The expression of hepatic CYP450 enzymes is suppressed by cytokines, eg, IL-6, that stimulate chronic inflammation. Thus, CYP450 expression may be reversed when potent cytokine inhibitory therapy, eg, tocilizumab is introduced.
In vitro studies with cultured human hepatocytes demonstrated that IL-6 caused a reduction in CYP1A2, CYP2C9, CYP2C19, and CYP3A4 enzyme expression. Tocilizumab normalizes expression of these enzymes.
The effect of tocilizumab on CYP enzymes (except CYP2C19 and CYP2D6) is clinically relevant for CYP450 substrates with a narrow therapeutic index, and/or where the dose is individually adjusted. In a study in RA patients, levels of simvastatin (CYP3A4) were decreased by 57% one week following a single dose of tocilizumab, to the level similar or slightly higher than those observed in healthy subjects.

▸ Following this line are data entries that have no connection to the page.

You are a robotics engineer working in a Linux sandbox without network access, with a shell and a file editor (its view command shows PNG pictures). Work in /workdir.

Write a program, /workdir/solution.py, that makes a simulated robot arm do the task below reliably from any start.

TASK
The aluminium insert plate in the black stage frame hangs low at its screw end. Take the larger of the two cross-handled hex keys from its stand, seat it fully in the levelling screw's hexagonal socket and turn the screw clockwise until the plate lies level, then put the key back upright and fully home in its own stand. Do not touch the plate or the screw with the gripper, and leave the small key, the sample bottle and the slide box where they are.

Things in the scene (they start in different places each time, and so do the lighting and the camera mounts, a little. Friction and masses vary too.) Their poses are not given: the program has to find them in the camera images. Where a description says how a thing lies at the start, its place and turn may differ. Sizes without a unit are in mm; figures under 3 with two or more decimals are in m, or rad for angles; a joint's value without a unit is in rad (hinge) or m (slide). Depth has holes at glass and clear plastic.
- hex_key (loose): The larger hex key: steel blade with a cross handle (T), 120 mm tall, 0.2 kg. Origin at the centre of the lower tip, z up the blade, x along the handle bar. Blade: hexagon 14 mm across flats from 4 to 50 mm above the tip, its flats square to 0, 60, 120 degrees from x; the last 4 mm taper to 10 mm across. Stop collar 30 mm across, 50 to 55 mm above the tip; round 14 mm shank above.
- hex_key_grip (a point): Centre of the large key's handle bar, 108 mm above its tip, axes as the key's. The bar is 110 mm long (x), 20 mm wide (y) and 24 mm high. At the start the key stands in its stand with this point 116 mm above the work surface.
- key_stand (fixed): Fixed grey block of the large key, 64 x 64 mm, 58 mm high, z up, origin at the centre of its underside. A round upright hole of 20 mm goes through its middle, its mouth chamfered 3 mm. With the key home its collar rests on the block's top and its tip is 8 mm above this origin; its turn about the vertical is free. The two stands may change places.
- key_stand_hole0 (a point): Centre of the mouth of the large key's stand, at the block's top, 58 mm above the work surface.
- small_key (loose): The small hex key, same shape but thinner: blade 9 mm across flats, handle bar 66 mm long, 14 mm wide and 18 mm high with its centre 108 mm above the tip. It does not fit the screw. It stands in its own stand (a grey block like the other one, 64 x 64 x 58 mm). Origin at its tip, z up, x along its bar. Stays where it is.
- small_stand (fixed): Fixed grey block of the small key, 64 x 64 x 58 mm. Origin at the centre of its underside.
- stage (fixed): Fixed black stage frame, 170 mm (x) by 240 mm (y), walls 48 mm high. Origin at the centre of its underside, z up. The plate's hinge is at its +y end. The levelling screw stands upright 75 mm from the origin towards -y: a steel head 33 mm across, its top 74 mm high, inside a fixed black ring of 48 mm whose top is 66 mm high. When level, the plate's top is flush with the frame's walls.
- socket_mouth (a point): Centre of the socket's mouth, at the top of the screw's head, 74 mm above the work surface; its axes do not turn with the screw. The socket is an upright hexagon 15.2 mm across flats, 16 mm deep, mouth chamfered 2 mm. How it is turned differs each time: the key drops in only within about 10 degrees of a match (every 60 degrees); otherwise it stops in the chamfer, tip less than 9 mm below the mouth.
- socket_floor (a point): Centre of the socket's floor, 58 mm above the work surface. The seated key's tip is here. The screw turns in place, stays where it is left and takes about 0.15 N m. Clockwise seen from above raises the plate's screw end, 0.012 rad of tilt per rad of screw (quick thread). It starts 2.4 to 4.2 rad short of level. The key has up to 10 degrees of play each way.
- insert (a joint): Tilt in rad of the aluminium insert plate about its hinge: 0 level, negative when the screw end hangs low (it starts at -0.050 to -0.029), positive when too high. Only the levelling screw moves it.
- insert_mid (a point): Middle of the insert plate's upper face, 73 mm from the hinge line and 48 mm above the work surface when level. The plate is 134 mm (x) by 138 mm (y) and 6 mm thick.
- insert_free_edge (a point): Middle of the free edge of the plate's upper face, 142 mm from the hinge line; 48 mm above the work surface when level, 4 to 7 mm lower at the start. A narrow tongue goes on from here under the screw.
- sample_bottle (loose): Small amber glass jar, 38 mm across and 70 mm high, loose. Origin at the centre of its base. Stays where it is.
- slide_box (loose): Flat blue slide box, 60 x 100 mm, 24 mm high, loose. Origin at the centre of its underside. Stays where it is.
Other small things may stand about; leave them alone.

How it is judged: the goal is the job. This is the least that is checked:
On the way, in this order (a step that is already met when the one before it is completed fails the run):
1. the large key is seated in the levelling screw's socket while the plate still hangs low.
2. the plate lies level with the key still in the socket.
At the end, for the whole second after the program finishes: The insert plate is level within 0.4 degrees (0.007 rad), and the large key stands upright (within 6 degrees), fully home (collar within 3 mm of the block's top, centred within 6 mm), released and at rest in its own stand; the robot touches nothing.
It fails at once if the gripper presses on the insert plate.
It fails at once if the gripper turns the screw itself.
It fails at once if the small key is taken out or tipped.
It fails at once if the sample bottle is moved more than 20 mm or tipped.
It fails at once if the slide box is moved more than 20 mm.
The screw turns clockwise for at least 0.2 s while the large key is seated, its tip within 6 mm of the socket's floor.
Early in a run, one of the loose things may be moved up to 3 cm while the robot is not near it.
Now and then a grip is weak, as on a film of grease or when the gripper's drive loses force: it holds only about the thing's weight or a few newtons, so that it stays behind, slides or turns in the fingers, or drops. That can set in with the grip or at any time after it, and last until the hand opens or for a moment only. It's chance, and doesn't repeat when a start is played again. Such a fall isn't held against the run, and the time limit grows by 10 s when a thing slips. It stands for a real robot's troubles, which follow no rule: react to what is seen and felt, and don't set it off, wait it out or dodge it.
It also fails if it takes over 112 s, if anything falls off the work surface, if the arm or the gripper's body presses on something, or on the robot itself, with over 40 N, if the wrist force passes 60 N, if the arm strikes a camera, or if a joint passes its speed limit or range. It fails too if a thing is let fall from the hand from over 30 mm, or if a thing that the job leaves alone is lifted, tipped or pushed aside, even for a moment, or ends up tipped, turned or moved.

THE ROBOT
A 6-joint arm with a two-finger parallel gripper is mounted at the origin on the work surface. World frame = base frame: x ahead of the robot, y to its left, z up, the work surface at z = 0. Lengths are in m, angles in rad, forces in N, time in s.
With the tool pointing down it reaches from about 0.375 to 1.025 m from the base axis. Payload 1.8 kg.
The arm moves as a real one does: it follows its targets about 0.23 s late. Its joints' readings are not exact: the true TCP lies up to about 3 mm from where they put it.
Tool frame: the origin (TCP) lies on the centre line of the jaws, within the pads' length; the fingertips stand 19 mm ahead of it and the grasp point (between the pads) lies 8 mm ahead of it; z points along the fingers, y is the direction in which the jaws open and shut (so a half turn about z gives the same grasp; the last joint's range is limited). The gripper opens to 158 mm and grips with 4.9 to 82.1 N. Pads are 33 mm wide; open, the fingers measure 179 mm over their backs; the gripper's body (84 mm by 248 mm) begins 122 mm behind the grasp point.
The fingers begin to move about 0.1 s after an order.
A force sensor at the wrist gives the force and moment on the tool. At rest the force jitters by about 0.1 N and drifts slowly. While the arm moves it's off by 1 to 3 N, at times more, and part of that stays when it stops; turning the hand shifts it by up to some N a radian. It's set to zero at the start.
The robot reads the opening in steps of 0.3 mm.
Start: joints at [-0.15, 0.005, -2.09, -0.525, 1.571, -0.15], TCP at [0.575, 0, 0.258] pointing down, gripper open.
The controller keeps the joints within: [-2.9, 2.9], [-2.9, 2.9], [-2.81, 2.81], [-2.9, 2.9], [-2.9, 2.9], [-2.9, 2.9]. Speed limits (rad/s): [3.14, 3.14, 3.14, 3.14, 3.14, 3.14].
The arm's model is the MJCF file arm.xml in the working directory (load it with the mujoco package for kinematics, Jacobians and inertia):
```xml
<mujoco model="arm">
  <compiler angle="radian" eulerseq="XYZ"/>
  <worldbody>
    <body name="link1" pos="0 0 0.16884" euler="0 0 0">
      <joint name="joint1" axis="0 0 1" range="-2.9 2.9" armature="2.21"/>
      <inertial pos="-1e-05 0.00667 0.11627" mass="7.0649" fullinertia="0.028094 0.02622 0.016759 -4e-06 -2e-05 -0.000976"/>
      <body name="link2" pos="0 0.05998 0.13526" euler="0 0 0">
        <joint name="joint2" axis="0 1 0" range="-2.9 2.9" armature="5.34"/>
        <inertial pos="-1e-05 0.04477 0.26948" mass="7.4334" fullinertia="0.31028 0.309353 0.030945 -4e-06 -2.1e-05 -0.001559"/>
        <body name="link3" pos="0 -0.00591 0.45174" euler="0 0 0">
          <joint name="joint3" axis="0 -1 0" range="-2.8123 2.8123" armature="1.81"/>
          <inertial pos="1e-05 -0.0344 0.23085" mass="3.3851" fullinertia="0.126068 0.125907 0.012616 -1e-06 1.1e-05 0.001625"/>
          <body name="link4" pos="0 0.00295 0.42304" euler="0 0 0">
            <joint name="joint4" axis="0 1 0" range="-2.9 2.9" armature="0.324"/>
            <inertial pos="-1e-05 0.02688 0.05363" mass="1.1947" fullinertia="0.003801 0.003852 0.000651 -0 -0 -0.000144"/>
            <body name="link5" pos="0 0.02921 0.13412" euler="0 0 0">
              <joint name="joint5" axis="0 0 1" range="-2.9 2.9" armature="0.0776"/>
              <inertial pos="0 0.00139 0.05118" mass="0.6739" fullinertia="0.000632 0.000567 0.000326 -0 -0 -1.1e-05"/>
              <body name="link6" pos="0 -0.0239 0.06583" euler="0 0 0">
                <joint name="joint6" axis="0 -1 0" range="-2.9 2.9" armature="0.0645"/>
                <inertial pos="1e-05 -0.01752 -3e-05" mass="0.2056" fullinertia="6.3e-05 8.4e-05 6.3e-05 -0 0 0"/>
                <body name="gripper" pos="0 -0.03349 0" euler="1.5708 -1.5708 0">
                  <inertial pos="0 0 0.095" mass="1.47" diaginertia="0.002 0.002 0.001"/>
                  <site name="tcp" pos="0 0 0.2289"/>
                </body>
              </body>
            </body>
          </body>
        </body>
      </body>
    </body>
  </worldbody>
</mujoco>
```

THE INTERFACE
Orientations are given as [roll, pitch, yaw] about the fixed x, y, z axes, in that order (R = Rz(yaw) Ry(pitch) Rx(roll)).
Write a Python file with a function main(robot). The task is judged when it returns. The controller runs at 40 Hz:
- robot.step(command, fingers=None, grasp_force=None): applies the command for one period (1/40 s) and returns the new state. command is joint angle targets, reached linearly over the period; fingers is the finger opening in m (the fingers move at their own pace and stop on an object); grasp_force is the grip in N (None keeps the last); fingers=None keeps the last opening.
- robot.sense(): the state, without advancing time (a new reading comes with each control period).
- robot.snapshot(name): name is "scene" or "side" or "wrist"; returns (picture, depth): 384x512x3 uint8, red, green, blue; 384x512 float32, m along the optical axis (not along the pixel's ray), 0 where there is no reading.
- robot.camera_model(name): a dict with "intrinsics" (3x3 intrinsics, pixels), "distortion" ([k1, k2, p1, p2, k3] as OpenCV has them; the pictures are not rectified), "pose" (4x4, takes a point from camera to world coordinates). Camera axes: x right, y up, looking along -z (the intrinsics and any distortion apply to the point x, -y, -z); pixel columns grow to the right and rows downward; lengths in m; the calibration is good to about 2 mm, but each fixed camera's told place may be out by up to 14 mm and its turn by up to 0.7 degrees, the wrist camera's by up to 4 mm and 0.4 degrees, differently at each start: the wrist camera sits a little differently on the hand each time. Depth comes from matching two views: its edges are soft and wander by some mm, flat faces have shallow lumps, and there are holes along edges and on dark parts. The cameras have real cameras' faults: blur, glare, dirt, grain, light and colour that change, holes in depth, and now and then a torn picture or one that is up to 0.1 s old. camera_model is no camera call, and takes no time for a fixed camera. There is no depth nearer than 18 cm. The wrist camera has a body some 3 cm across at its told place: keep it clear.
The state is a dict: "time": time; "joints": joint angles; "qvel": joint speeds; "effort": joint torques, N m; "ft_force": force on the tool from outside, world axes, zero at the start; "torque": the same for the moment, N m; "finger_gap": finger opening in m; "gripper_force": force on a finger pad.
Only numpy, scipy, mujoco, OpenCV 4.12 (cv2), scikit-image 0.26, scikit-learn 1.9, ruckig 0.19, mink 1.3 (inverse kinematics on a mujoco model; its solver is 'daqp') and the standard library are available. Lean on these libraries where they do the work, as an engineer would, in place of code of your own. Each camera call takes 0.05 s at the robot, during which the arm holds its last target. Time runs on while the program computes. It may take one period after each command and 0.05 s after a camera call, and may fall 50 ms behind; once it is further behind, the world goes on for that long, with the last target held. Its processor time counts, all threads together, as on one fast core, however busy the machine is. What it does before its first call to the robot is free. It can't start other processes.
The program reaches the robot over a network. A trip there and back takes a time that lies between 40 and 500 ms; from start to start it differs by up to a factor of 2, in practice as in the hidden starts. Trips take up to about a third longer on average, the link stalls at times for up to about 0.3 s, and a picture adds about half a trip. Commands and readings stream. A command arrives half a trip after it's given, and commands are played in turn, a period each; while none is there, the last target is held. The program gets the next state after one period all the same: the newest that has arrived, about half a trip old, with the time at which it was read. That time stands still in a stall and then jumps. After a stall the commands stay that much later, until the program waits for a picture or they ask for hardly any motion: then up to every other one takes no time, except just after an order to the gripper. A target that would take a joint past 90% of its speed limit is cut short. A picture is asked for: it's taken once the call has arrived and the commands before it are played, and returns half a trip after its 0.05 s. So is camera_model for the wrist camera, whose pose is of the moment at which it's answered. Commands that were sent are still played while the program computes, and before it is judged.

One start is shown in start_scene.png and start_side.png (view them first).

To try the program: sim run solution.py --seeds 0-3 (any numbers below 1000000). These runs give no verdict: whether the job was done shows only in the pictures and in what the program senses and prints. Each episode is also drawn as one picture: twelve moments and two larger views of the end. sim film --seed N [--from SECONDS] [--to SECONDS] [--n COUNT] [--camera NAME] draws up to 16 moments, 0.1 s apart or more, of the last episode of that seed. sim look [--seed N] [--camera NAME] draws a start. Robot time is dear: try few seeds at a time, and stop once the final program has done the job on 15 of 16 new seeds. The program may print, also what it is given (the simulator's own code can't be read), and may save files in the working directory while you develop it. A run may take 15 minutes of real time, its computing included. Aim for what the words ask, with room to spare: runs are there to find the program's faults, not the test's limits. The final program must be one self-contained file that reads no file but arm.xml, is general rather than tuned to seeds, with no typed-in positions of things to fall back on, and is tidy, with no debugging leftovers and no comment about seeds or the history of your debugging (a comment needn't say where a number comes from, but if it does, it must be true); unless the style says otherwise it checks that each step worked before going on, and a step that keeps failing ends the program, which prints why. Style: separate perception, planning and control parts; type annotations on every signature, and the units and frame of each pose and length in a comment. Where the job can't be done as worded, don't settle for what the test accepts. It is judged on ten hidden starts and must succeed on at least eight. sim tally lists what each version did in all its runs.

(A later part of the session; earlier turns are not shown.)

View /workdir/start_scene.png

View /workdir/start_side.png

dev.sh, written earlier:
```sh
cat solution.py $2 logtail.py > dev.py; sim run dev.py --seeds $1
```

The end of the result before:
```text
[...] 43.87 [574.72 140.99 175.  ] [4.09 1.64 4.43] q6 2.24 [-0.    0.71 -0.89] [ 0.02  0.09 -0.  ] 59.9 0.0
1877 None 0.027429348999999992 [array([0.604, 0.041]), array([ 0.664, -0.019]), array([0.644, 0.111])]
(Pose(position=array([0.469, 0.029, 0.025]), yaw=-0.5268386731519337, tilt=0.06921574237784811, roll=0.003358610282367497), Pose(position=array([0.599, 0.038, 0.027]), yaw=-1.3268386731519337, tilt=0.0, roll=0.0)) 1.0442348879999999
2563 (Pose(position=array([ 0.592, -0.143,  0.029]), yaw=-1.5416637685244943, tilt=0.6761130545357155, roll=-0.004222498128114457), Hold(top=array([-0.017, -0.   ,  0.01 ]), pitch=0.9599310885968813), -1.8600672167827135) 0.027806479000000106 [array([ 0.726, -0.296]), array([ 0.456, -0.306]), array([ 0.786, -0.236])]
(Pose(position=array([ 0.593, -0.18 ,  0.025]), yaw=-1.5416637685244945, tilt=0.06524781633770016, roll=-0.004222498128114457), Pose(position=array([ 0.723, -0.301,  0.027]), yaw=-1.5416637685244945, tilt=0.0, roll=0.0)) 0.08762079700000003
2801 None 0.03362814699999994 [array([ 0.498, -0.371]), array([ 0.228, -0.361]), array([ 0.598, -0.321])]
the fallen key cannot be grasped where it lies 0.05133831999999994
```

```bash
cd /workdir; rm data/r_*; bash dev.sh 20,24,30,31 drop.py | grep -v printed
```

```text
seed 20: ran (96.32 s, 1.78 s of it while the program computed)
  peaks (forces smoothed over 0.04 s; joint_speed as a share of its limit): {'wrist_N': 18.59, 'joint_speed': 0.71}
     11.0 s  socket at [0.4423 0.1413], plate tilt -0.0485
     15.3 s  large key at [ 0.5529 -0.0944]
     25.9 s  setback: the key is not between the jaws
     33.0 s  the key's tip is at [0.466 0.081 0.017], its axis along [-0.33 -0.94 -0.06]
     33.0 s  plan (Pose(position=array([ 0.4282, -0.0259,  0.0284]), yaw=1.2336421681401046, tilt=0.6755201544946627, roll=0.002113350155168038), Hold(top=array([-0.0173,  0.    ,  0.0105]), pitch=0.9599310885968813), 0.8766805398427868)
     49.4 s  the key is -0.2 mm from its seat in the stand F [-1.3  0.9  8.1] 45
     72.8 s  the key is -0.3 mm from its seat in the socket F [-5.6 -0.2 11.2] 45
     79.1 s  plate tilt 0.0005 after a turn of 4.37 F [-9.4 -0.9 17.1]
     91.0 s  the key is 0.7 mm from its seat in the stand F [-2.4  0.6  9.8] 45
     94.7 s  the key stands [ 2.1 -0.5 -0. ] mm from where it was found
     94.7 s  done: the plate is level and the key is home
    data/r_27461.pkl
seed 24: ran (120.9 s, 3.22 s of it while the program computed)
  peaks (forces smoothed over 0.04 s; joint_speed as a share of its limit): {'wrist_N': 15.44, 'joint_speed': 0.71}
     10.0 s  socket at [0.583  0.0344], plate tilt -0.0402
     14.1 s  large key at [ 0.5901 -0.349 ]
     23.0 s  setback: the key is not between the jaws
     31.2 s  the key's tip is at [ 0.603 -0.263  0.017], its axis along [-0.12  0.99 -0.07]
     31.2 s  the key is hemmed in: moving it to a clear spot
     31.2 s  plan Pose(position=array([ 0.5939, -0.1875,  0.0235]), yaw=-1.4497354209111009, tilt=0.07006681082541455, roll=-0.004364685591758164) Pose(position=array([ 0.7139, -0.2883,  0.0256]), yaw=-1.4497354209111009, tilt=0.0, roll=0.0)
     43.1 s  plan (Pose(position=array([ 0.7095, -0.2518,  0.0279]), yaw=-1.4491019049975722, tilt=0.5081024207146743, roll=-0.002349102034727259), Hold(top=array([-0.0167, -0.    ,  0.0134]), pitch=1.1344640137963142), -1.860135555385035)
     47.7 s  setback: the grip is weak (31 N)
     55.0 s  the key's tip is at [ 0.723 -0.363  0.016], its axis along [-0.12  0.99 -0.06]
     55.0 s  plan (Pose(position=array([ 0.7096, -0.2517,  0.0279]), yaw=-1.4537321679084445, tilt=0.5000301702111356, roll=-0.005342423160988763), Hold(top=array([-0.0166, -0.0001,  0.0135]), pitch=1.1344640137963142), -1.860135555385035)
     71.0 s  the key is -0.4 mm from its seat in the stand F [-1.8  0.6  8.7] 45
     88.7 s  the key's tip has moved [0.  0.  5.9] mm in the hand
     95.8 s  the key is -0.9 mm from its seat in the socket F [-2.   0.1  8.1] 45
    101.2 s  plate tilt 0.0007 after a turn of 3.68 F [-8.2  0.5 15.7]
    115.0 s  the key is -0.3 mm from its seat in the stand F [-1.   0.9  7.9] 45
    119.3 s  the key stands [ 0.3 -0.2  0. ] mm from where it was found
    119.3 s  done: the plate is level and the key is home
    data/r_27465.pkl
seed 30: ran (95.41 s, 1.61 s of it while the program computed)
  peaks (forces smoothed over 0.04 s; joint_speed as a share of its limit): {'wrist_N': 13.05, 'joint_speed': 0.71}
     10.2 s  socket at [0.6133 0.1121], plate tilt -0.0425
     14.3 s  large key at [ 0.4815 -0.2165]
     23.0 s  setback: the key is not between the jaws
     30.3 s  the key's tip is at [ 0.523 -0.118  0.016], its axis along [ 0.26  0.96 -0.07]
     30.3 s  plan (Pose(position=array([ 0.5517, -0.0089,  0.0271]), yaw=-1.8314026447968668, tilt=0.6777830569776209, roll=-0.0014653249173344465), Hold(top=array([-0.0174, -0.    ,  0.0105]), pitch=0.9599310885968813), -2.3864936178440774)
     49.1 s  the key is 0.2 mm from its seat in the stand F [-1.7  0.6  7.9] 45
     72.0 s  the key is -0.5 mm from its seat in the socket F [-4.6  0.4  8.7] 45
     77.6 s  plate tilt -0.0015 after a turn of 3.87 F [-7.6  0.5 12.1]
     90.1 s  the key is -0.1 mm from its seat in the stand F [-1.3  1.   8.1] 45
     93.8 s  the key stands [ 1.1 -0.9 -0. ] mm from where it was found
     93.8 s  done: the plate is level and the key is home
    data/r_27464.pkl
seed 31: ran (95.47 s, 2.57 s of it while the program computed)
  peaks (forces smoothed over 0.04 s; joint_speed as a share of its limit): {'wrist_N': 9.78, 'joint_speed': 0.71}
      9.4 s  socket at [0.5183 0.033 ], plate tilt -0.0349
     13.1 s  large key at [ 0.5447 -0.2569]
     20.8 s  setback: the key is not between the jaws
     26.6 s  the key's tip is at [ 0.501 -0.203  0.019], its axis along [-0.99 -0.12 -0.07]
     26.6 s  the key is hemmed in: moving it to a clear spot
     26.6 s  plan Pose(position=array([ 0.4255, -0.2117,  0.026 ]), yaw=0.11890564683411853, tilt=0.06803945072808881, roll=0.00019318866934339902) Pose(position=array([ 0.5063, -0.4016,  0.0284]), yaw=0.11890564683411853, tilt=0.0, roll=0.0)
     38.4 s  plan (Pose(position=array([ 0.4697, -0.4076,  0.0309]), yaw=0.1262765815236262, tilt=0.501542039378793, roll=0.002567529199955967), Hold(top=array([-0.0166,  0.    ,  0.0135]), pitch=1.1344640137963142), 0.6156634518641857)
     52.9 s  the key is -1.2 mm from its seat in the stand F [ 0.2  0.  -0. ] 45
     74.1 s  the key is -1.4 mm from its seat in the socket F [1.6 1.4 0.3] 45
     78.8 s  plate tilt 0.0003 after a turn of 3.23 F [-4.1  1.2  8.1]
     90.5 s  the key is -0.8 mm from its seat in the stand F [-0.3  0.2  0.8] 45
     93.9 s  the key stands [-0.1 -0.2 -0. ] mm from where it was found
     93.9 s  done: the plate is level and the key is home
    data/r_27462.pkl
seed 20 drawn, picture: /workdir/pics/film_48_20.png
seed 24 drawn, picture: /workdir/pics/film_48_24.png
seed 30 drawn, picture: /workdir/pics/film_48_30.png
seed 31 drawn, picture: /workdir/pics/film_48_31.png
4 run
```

When starting or stopping therapy with tocilizumab, patients taking medications, which are individually dose-adjusted and are metabolised via CYP450 3A4, 1A2, or 2C9 (eg, atorvastatin, calcium channel blockers, theophylline, warfarin, phenytoin, ciclosporin, or benzodiazepines) should be monitored as doses of these products may need to be adjusted to maintain their therapeutic effect. Given its long elimination t½, the effect of tocilizumab on CYP450 enzyme activity may persist for several weeks after stopping therapy.